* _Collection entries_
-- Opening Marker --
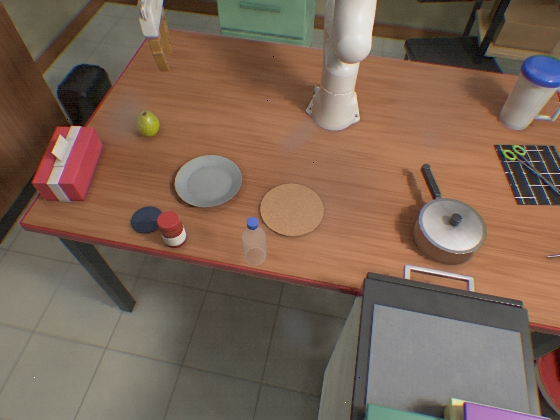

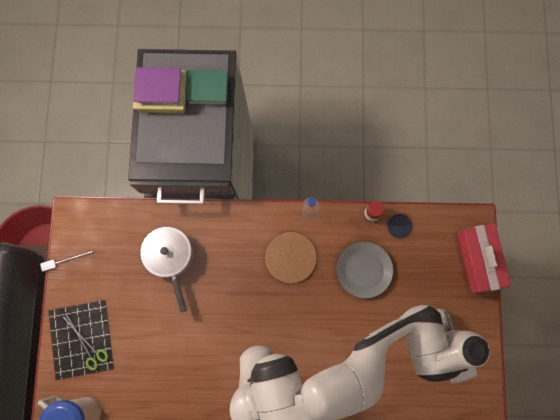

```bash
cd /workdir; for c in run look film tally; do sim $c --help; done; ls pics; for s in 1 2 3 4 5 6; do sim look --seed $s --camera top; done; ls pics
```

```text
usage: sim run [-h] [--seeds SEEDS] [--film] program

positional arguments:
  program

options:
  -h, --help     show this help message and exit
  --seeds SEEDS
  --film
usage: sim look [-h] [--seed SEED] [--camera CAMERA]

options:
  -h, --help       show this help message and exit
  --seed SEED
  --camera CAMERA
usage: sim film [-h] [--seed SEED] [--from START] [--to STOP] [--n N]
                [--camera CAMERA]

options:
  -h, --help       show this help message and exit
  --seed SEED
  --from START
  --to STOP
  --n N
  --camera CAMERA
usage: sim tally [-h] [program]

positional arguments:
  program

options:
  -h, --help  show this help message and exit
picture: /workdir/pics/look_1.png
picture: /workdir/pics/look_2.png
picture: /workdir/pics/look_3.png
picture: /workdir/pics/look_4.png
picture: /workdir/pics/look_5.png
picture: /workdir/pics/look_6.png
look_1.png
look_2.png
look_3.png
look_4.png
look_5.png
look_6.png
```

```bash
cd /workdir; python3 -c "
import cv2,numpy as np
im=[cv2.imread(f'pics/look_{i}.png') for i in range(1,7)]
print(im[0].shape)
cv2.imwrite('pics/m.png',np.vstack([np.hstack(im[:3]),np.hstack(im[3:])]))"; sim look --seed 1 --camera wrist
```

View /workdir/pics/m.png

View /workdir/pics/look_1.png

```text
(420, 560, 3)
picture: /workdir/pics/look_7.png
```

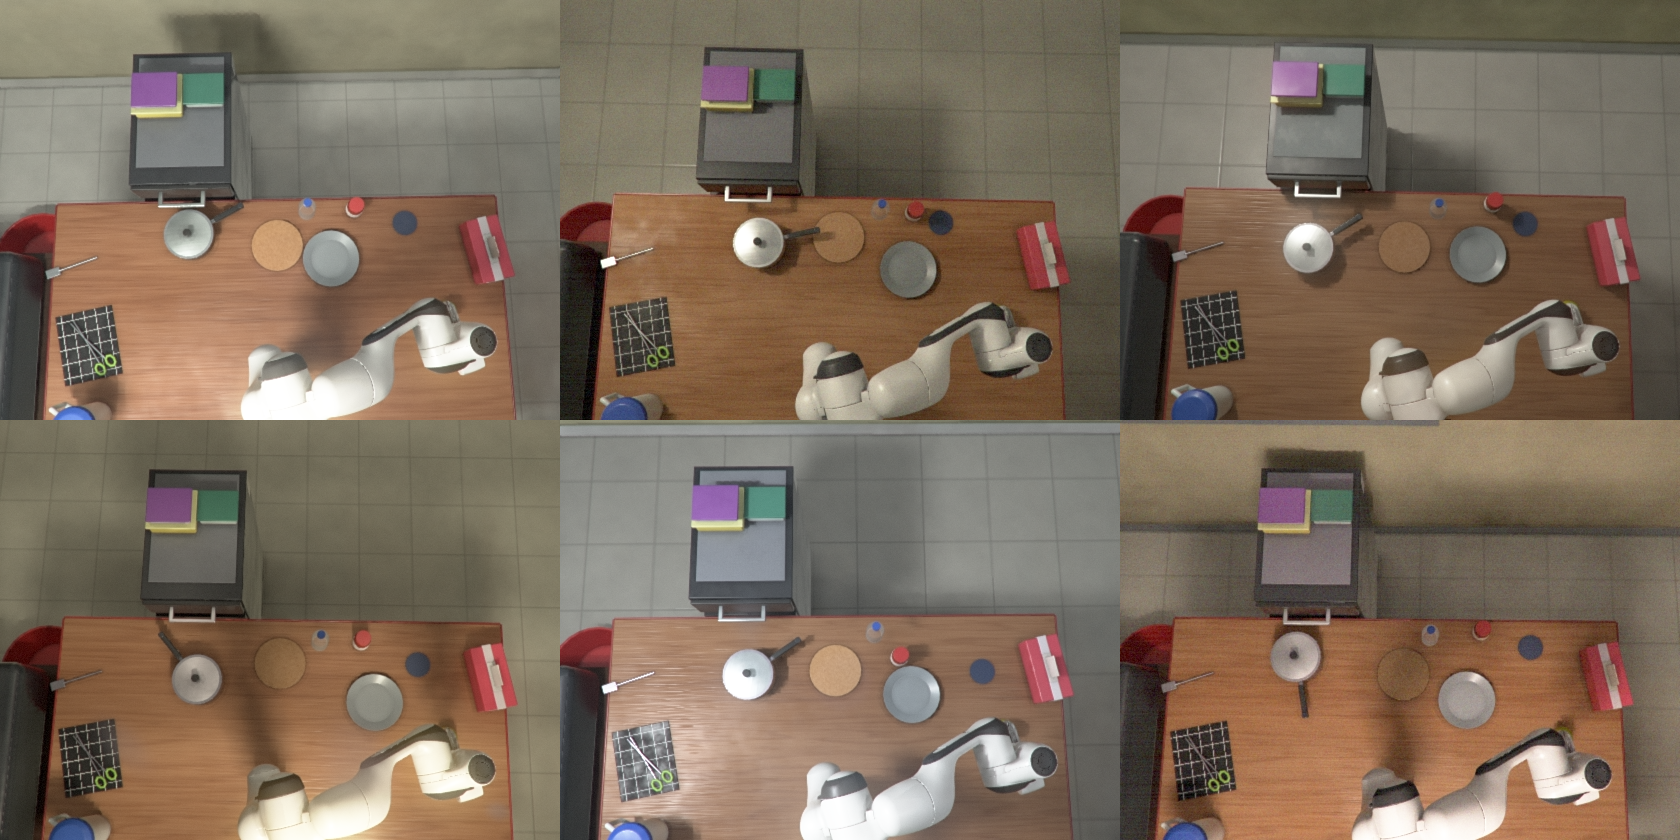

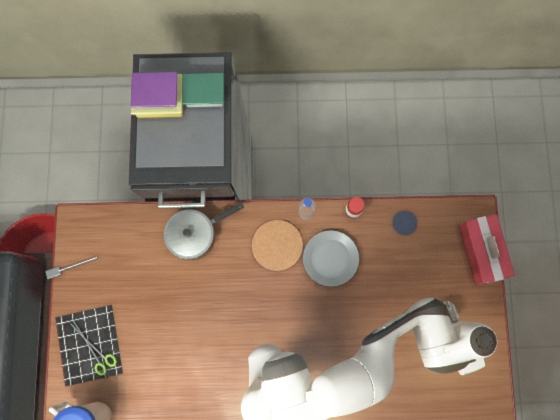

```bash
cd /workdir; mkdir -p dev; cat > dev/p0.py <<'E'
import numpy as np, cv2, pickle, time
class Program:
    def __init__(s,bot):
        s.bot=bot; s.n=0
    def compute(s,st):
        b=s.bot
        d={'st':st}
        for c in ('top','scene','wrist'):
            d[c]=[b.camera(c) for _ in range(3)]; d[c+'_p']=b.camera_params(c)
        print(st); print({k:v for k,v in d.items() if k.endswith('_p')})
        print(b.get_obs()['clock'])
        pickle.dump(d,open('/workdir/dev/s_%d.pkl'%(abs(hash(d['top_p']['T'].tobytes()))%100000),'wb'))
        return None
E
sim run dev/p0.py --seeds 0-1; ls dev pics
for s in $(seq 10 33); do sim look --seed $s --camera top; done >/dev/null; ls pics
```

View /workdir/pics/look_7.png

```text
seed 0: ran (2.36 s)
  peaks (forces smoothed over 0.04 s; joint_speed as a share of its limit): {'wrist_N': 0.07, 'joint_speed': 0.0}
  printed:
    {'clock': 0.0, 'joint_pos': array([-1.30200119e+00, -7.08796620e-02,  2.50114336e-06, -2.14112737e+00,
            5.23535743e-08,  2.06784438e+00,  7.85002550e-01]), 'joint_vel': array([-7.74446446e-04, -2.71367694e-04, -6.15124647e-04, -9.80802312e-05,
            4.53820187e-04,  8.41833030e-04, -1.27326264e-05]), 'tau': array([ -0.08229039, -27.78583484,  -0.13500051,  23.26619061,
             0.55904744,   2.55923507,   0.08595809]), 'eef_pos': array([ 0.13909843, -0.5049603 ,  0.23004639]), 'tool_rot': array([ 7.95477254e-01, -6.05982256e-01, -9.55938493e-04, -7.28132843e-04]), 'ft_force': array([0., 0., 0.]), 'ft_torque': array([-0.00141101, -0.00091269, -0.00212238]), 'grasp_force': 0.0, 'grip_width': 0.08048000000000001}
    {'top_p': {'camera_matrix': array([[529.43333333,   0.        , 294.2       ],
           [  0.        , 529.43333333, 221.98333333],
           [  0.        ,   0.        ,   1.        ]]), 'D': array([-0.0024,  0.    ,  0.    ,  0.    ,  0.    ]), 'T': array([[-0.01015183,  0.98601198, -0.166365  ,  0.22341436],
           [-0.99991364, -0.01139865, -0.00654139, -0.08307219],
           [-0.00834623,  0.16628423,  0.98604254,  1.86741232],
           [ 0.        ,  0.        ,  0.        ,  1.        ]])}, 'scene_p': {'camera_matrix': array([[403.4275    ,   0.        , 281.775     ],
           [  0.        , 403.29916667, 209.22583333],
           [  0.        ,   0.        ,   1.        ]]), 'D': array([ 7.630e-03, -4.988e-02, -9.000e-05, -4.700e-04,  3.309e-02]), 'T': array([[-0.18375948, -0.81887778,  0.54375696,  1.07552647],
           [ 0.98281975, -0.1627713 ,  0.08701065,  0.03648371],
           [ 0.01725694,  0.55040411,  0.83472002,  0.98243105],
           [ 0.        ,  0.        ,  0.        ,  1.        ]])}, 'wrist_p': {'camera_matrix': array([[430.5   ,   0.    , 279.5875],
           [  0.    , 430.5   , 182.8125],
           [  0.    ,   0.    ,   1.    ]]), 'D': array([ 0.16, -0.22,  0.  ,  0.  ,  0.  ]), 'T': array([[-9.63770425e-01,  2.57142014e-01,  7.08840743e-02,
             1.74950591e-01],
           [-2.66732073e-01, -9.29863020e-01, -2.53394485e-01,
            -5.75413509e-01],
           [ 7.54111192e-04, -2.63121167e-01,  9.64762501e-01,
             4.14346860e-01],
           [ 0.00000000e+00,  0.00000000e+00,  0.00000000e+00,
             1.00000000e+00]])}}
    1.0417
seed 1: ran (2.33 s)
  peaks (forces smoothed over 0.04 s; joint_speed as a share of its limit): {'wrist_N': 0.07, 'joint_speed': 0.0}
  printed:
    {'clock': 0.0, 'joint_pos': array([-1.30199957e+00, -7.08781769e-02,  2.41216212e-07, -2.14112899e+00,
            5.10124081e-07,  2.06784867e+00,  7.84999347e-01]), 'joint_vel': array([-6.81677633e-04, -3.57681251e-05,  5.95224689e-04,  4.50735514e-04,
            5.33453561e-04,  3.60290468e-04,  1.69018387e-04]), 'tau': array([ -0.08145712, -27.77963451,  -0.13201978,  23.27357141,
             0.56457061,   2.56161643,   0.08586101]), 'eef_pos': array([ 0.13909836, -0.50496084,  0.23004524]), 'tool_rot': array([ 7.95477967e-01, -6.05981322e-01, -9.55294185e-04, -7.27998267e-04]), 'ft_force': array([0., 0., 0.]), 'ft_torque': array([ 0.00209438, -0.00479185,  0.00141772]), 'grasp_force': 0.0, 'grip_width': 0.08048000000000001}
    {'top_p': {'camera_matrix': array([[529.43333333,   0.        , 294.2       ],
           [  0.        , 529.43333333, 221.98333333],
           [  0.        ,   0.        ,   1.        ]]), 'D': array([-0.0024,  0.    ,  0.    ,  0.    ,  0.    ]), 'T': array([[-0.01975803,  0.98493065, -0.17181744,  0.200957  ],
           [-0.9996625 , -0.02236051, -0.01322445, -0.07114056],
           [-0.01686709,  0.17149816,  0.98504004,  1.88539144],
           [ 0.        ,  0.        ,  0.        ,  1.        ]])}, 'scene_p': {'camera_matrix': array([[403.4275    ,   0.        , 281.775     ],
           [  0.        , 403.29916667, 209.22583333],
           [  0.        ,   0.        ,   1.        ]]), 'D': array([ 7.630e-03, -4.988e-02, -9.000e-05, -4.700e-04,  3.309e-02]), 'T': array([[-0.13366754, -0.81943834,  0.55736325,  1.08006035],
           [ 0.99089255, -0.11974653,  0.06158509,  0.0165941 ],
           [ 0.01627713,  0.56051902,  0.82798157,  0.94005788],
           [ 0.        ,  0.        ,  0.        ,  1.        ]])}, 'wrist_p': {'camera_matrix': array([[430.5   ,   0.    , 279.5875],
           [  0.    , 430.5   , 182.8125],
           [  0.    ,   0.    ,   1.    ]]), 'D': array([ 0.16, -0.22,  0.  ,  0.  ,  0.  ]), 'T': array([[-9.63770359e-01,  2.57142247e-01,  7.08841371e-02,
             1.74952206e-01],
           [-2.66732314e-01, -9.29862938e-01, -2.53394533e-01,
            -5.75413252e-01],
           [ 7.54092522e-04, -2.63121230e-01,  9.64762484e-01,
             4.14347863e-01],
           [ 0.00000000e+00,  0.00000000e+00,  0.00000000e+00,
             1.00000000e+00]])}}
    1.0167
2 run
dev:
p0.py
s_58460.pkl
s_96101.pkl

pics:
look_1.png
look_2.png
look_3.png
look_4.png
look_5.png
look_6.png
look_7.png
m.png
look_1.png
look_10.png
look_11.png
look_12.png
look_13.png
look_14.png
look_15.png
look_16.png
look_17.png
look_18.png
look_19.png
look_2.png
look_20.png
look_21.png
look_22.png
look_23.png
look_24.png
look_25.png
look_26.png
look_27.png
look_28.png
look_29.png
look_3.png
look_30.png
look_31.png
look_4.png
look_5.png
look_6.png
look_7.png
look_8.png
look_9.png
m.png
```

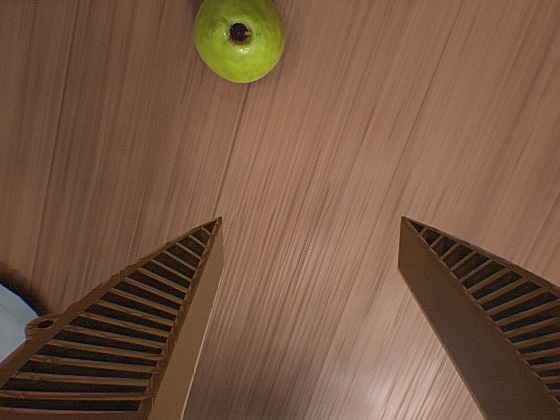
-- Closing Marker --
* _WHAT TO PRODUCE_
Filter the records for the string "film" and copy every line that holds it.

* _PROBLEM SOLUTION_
cd /workdir; for c in run look film tally; do sim $c --help; done; ls pics; for s in 1 2 3 4 5 6; do sim look --seed $s --camera top; done; ls pics
usage: sim run [-h] [--seeds SEEDS] [--film] program
  --film
usage: sim film [-h] [--seed SEED] [--from START] [--to STOP] [--n N]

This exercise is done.